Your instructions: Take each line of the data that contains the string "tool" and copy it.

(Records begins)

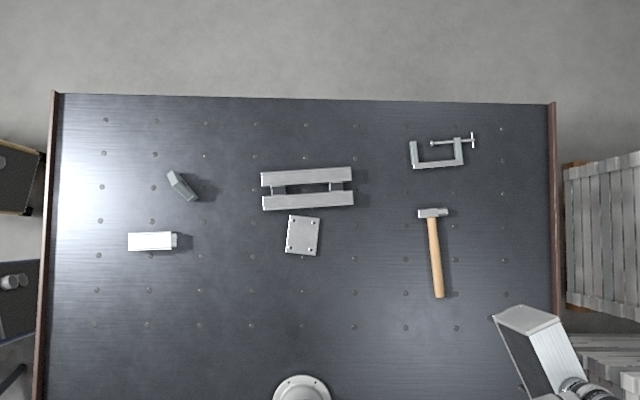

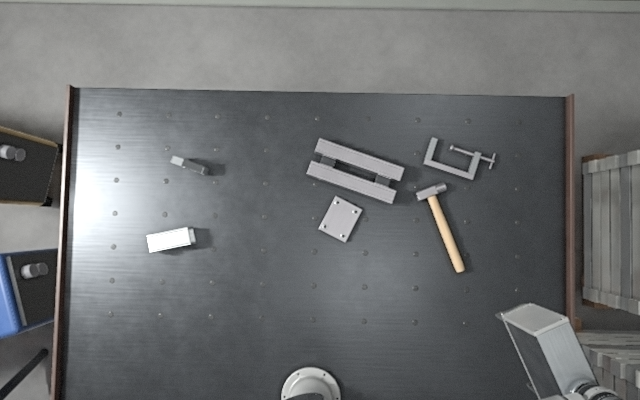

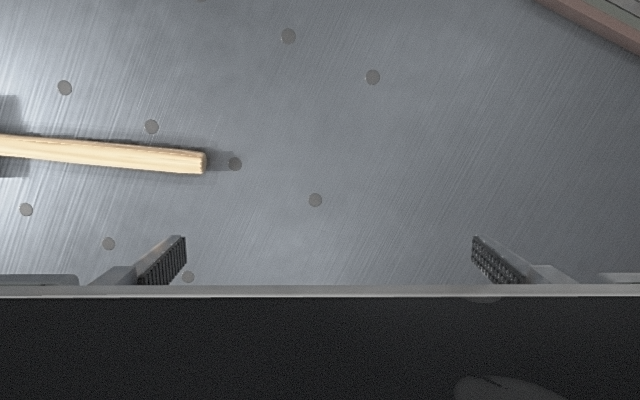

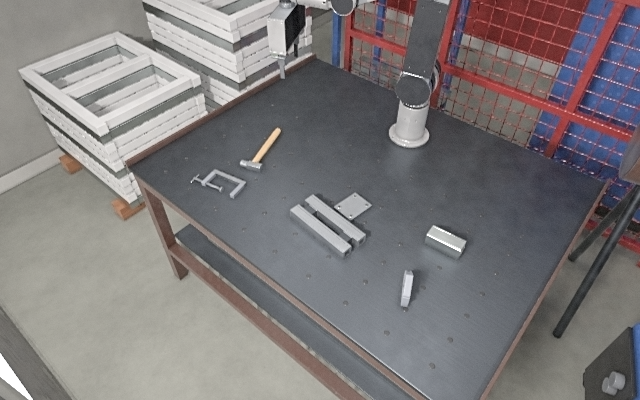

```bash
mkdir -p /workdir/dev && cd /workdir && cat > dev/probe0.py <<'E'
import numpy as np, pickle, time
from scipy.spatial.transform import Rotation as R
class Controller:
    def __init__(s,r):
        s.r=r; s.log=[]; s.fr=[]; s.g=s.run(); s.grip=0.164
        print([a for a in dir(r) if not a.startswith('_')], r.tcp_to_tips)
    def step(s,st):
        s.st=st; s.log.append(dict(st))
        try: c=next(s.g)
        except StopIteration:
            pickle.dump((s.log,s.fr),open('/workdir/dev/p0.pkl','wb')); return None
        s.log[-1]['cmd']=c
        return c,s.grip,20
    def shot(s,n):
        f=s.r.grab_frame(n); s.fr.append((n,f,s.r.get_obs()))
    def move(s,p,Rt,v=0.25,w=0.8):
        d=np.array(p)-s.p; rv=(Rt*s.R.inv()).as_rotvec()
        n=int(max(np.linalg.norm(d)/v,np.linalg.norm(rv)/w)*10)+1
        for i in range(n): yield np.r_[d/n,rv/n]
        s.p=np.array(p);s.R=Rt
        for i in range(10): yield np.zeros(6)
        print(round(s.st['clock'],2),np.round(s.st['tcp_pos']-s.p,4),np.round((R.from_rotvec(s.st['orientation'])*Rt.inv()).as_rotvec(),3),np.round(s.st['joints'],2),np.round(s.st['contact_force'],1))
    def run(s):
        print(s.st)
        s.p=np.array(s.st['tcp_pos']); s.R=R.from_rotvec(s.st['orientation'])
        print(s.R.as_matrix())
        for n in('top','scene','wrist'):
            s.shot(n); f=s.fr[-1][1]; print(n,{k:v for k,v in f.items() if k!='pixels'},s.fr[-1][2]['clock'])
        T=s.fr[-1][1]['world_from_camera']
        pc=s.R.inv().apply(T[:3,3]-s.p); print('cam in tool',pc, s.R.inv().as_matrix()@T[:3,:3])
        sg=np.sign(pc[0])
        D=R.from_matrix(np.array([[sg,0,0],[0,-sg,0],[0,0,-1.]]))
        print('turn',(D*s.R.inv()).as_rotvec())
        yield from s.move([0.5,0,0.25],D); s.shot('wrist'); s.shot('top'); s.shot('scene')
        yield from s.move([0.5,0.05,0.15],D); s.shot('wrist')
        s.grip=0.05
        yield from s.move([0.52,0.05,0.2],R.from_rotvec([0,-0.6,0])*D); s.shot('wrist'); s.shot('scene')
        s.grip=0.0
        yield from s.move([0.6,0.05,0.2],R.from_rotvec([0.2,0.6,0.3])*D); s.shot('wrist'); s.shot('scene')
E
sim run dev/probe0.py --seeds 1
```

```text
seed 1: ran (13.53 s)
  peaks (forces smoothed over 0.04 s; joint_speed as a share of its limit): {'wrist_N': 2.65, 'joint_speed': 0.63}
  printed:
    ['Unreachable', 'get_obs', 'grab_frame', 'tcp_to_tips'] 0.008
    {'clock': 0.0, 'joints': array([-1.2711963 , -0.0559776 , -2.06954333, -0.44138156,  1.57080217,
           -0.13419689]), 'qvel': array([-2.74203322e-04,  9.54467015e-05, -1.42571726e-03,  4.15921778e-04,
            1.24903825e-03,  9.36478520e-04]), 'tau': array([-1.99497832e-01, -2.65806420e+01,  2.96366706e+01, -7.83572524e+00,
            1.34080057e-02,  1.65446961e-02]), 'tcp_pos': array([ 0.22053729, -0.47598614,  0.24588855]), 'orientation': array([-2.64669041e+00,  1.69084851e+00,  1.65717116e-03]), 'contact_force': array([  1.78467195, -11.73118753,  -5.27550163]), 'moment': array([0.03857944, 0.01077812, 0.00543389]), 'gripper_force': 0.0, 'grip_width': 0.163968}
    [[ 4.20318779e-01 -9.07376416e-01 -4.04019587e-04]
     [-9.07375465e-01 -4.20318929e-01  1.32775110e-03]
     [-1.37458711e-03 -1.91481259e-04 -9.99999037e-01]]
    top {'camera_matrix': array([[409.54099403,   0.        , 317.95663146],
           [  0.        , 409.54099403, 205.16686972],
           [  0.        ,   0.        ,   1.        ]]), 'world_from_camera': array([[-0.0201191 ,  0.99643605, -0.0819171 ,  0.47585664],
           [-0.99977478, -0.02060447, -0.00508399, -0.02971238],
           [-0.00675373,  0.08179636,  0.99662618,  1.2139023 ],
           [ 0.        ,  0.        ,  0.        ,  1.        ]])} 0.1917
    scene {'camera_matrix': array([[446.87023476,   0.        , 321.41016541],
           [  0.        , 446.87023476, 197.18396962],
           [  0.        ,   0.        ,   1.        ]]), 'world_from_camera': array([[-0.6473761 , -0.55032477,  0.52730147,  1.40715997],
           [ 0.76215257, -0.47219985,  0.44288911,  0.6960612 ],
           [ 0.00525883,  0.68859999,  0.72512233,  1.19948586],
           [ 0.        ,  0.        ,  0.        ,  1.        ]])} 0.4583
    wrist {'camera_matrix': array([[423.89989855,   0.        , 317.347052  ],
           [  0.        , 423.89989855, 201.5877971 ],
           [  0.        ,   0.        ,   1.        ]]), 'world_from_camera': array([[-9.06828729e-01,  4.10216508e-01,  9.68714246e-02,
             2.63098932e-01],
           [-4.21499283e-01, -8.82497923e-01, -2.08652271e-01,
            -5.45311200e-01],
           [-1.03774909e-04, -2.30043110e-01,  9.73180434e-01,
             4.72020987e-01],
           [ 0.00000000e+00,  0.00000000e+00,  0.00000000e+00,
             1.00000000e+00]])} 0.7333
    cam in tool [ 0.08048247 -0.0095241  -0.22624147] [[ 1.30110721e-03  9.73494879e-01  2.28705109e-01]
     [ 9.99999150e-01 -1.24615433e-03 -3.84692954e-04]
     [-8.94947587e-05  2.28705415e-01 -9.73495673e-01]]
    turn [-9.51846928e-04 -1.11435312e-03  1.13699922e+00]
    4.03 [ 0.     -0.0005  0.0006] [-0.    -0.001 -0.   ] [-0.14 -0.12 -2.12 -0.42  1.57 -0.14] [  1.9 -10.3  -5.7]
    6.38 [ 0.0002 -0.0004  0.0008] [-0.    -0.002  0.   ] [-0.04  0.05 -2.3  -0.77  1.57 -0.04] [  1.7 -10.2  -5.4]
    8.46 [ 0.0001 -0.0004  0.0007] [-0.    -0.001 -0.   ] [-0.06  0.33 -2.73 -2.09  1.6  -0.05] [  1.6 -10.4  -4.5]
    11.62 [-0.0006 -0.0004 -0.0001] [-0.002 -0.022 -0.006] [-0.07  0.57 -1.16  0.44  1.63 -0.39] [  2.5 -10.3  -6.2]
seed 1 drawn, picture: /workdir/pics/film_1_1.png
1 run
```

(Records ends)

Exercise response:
        pc=s.R.inv().apply(T[:3,3]-s.p); print('cam in tool',pc, s.R.inv().as_matrix()@T[:3,:3])
    cam in tool [ 0.08048247 -0.0095241  -0.22624147] [[ 1.30110721e-03  9.73494879e-01  2.28705109e-01]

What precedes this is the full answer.